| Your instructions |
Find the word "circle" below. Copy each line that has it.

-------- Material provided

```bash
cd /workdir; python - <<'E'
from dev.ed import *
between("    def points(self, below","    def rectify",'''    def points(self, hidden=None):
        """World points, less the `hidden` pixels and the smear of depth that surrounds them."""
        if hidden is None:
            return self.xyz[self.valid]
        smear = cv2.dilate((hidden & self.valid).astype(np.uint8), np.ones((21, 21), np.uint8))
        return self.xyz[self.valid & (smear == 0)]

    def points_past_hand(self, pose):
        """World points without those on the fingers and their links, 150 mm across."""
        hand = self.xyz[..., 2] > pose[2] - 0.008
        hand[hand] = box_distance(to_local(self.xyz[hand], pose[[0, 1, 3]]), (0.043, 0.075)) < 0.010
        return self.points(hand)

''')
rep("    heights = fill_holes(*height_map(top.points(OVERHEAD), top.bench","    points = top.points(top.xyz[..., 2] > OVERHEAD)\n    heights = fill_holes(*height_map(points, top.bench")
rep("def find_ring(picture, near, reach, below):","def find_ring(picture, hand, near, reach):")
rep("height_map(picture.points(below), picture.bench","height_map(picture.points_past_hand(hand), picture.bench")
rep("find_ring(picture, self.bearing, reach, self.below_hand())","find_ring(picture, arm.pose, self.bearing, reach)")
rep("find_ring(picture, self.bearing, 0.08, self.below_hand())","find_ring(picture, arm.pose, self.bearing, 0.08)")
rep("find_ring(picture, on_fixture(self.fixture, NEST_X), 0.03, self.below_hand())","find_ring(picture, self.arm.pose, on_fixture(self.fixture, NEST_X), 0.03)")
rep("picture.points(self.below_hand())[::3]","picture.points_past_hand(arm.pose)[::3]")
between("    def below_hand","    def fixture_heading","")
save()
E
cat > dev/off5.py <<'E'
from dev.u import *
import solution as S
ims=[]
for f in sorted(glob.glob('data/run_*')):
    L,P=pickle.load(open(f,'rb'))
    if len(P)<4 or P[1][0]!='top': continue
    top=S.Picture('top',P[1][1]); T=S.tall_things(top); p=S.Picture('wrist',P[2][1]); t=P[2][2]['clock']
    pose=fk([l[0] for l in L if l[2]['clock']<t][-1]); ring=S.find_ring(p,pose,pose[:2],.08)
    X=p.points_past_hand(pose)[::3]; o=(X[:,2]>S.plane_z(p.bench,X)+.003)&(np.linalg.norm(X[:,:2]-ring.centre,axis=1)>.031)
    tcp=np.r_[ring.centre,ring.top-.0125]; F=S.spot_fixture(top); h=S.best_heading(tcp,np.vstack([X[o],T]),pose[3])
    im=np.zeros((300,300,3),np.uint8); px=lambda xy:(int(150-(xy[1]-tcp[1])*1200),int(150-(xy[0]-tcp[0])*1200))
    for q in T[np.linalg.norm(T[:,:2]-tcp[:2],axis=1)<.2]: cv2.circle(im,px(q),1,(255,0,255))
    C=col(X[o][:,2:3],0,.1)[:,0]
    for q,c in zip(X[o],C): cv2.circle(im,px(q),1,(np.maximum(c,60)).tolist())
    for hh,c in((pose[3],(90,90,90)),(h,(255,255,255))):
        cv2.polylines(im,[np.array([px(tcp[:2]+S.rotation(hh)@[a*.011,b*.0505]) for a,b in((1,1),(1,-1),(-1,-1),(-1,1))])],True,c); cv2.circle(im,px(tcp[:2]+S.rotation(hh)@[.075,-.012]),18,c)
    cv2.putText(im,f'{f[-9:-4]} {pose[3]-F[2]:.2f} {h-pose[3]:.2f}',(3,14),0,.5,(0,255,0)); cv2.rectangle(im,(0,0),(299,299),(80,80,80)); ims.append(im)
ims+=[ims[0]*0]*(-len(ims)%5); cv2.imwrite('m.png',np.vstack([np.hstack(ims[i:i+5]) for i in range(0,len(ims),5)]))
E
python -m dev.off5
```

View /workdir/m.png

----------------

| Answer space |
    for q in T[np.linalg.norm(T[:,:2]-tcp[:2],axis=1)<.2]: cv2.circle(im,px(q),1,(255,0,255))
    for q,c in zip(X[o],C): cv2.circle(im,px(q),1,(np.maximum(c,60)).tolist())
        cv2.polylines(im,[np.array([px(tcp[:2]+S.rotation(hh)@[a*.011,b*.0505]) for a,b in((1,1),(1,-1),(-1,-1),(-1,1))])],True,c); cv2.circle(im,px(tcp[:2]+S.rotation(hh)@[.075,-.012]),18,c)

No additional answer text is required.